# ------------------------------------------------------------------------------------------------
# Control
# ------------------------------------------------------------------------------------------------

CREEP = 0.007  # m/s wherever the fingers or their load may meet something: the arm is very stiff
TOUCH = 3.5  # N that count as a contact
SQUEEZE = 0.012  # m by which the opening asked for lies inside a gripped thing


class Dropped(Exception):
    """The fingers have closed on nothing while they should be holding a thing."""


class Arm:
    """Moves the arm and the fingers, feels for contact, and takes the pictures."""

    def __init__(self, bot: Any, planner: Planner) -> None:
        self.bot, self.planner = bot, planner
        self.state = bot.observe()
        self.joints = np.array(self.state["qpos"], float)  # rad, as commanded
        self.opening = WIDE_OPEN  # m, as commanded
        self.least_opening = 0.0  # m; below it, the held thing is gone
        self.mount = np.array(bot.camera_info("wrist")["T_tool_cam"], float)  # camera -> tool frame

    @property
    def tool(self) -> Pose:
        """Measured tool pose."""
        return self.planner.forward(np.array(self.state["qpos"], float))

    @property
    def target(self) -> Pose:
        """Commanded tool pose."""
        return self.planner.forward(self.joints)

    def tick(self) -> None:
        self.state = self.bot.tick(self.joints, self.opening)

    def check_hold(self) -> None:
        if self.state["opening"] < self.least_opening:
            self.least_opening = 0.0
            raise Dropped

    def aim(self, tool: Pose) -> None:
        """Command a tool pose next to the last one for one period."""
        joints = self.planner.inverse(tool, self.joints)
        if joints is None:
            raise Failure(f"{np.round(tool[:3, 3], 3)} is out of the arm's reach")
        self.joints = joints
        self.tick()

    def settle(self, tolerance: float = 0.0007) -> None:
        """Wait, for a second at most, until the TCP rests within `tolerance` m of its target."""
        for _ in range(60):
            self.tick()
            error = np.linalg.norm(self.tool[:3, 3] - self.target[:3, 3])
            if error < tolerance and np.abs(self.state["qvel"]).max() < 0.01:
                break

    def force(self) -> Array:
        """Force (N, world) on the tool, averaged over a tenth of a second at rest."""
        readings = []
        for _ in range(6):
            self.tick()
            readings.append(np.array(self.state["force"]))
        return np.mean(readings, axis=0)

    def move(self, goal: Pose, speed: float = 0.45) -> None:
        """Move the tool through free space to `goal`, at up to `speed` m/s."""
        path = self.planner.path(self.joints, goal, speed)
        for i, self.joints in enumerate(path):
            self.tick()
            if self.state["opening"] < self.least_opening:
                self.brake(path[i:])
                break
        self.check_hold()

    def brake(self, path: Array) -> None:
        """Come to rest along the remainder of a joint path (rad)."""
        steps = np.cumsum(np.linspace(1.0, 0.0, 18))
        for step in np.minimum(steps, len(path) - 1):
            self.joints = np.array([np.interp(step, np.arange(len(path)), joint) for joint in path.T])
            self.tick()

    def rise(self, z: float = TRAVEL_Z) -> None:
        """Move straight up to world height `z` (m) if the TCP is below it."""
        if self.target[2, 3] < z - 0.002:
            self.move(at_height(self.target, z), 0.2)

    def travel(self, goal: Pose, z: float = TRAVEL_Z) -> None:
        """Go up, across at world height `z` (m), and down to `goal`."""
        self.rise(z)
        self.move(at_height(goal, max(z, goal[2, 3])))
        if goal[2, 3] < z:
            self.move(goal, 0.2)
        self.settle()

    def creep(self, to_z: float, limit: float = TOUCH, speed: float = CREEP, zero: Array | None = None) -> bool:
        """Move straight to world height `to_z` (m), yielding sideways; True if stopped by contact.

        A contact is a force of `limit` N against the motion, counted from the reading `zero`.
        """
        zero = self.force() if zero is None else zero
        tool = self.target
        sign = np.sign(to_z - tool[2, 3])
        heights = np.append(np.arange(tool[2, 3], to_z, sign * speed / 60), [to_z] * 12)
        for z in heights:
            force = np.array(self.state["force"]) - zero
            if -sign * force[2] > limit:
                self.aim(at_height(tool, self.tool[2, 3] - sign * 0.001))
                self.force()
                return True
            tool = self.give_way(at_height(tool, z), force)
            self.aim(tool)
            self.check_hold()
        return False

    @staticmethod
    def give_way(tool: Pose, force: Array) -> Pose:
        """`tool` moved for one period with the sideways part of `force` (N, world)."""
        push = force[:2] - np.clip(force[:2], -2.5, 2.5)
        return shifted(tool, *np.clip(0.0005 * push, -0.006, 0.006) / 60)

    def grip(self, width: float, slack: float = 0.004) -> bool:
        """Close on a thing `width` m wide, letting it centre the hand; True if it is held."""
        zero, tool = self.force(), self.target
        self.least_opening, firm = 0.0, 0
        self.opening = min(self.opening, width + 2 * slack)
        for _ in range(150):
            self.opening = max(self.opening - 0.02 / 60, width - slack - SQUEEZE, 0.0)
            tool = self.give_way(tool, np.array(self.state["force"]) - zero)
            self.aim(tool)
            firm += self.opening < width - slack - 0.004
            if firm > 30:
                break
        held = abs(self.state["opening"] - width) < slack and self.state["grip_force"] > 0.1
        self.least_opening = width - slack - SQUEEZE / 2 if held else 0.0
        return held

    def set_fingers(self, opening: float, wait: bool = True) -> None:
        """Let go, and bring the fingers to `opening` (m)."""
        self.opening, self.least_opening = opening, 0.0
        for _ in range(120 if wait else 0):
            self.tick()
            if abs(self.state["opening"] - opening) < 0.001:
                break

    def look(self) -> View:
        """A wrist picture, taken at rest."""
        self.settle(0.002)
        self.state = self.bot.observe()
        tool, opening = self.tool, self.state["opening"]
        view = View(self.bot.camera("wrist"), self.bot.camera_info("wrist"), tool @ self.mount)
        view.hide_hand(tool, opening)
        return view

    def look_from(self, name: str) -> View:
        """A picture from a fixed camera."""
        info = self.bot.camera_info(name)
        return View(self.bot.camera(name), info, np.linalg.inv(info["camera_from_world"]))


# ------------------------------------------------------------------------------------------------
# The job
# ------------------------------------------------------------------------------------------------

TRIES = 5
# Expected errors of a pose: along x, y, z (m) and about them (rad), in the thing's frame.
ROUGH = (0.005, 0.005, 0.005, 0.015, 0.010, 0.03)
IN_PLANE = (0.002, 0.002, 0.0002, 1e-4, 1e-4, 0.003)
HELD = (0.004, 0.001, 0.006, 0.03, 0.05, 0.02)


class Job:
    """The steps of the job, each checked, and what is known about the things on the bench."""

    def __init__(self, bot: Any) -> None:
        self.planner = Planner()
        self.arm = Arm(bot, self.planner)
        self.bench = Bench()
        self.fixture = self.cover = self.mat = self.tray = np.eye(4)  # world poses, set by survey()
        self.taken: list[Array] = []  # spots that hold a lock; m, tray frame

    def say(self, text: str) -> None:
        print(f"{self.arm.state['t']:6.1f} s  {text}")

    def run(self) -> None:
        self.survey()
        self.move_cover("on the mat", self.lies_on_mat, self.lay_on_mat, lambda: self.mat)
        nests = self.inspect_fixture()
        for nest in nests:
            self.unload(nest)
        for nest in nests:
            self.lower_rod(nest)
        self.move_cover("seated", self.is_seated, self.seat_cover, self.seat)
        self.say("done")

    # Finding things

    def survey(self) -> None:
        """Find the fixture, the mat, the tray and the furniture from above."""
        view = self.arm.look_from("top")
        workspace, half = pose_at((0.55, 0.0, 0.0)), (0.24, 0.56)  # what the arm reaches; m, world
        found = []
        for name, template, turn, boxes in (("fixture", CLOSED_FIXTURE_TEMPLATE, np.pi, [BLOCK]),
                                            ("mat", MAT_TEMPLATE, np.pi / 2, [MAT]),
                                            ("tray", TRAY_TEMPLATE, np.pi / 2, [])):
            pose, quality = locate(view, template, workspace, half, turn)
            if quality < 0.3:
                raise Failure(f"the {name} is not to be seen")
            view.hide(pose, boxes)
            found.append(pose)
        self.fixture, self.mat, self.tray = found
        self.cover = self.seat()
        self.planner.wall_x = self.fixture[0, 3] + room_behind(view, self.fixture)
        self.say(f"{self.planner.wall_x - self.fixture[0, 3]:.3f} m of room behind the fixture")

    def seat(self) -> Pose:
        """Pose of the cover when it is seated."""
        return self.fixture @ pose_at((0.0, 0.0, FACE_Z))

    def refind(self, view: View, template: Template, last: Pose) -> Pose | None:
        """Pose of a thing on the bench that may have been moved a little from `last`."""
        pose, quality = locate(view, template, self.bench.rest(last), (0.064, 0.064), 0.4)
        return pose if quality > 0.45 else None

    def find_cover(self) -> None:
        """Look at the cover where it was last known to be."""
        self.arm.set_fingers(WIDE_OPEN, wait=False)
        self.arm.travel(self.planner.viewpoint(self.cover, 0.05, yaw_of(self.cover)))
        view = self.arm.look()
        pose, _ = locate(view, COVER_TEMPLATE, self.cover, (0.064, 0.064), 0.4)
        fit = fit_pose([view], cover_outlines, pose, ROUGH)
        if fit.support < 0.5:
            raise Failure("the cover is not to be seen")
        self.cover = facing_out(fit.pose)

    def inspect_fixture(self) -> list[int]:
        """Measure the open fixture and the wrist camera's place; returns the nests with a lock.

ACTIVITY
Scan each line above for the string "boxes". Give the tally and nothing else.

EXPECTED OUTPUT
2